David Cassady at Artnews reflects on the future of fairs in the realm of Frieze: "In some ways the Armory Show has everything that Frieze New York lacks. It's more community driven and frequently partners with legacy institutions in the city like the Kitchen and the final major tennis tournament of the year, the US Open, whereas Frieze New York, with around 60 galleries each awkwardly separated by a full floor at the Shed in Hudson Yards, has none of the New York grit that even the bluest-chip galleries in the city like to wear on their sleeve. Perhaps it's that sense of community that Frieze wanted to tap into. Some dealers hope that Frieze, which also operates fairs in London and Los Angeles, will be a boon for the Armory, allowing it to further dig into its New Yorkness and deepen relationships with the city's cultural institutions like the Kitchen and Creative Time."

Daniel Völzke criticises an episode of "Bares für Rares", in which a keeper sold a "Weltempfänger" by Isa Genzken far too cheaply for 16,000 euros to dealer Susanne Steiger. The author discovered the work for Monopol in a Sotheby's catalogue, but does not name the inconsistencies in provenance: "Apparently the 'Bares für Rares' guest sold to a collection, which in turn consigned to Sotheby's. Estimated price: up to 50,000 euros. The buyer gets the strange aftertaste free of charge." The "Bares für Rares" guest sold for cash to the dealer for everyone to see, although he was well aware of the actual value. The fact that all the other dealers dropped out early, although they too knew of the value, is reminiscent of unseemly practices of times gone by. The work is announced as "From an important private collection, North Rhine-Westphalia". This "important private collection" is then missing in the provenance: "Studio of the artist; Private collection, Berlin (received as a gift from the superior); Acquired from the superior by the present owner". The whole process does neither ZDF nor Sotheby's credit.

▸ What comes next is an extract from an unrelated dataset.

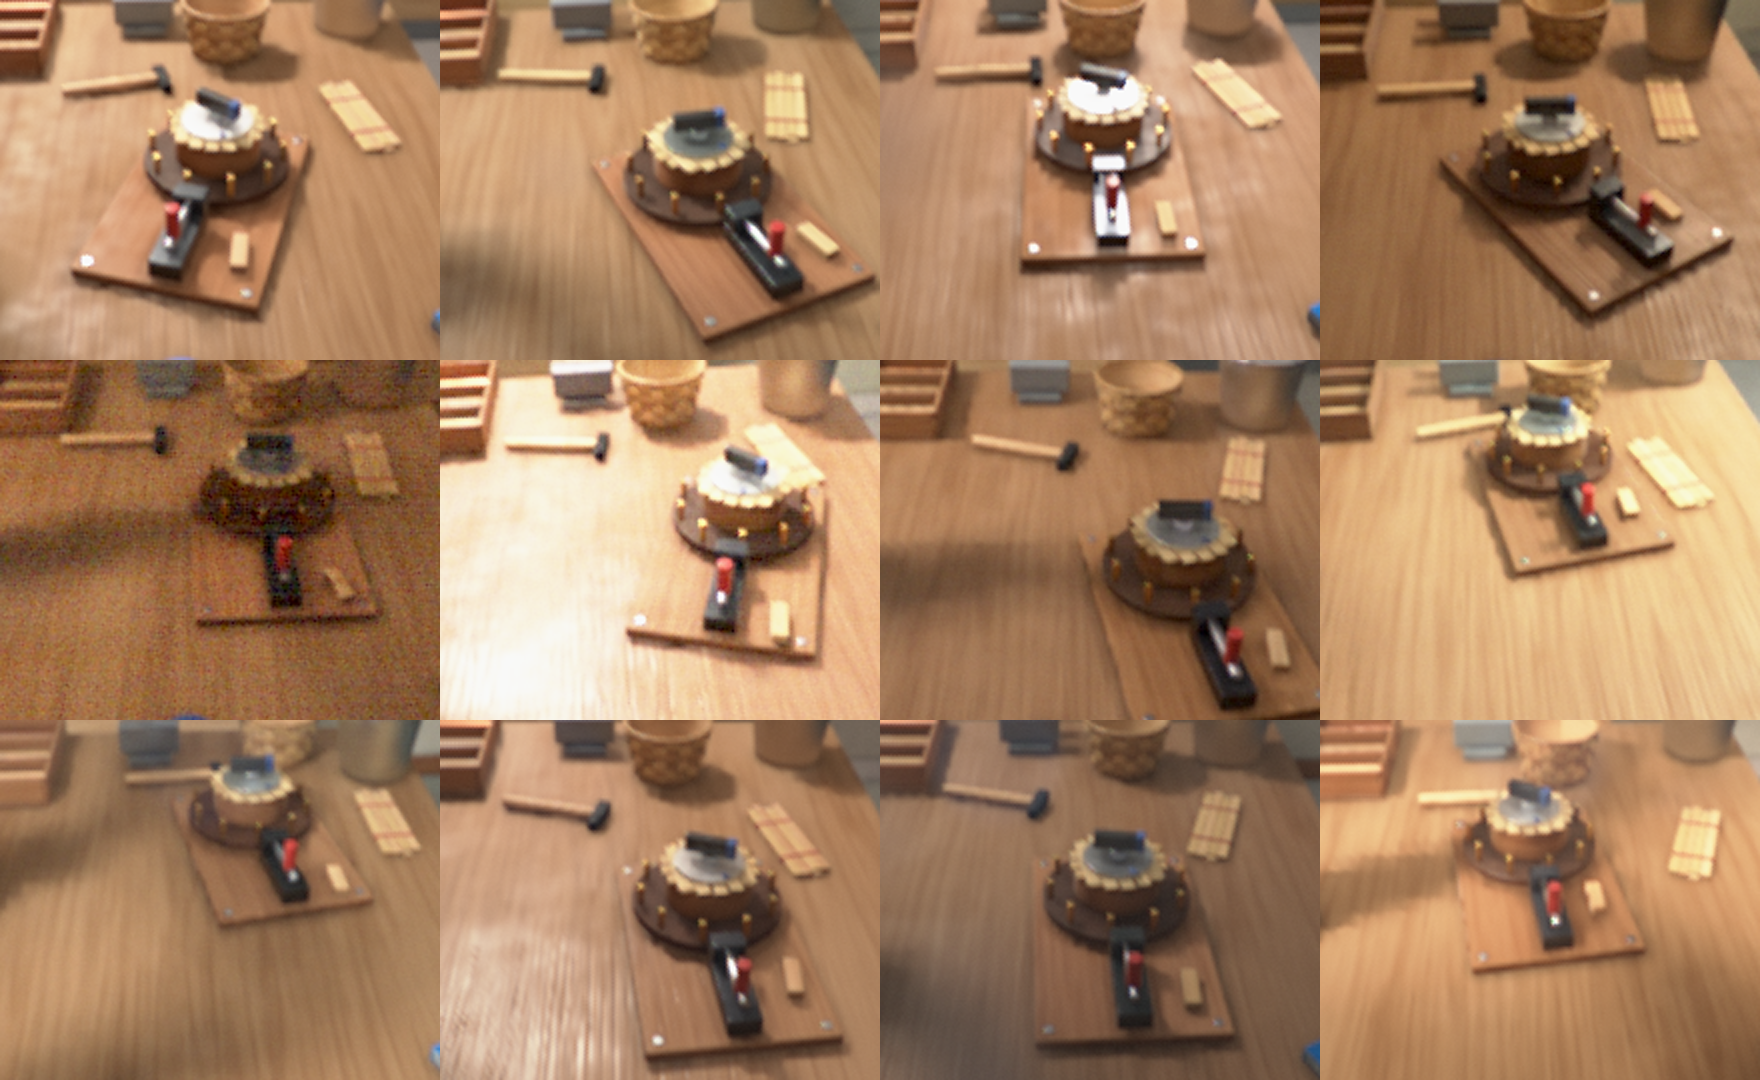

What happens when art is left to the free market can be seen in the sad urban fate of the Tacheles in Berlin, as Boris Pofalla points out in the WeLT of 10 September: "A cultural use in the old building had been prescribed by the city; funnily enough, this too is commercially oriented. Fotografiska self-confidently calls itself a museum, but it has no collection and is not a non-profit organisation. It is an internationally expanding company from Sweden founded in Stockholm in 2010 and now owned by the entrepreneur Yoram Roth, son of a Berlin real estate magnate who died ten years ago [who incidentally owns two adjacent properties]. Today, Fotografiska exists in five cities. The business model already has nothing to do with the old Tacheles in that they work entirely according to the conditions of the free market." In the Tagesspiegel Matthias Doll also doesn't leave a good mark on the typical Berlin real estate story: "Two days later, a branch of the commercial Fotografiska museum opens in the luxury quarter, 'with gastronomy on every floor', [documentary filmmaker Klaus] Tuschen reports, 'they've been screwed'. This refers to the cultural senate, whose head at the time, André Schmitz, still pointed out when the Kunsthaus was evicted in 2012 that the cultural reuse was written into the land register." And then the politicians are surprised that the electorate refuses to allow them to use the Tempelhofer Feld.

The lawyer and collector Sasa Hanten-Schmidt serves up anecdotes from the art market in her book "Spiel mit mir" (Play with Me), which Susanne Schreiber read for the Handelsblatt: "The 222 entertaining pages are not intended to be a classic guide to entering the art market. But they do shed light from a personal perspective on the highs and lows of an opaque market in which much depends on relationships. Who gets which work by a sought-after artist, for example, is decided by the gallery owner, not the customer interested in buying."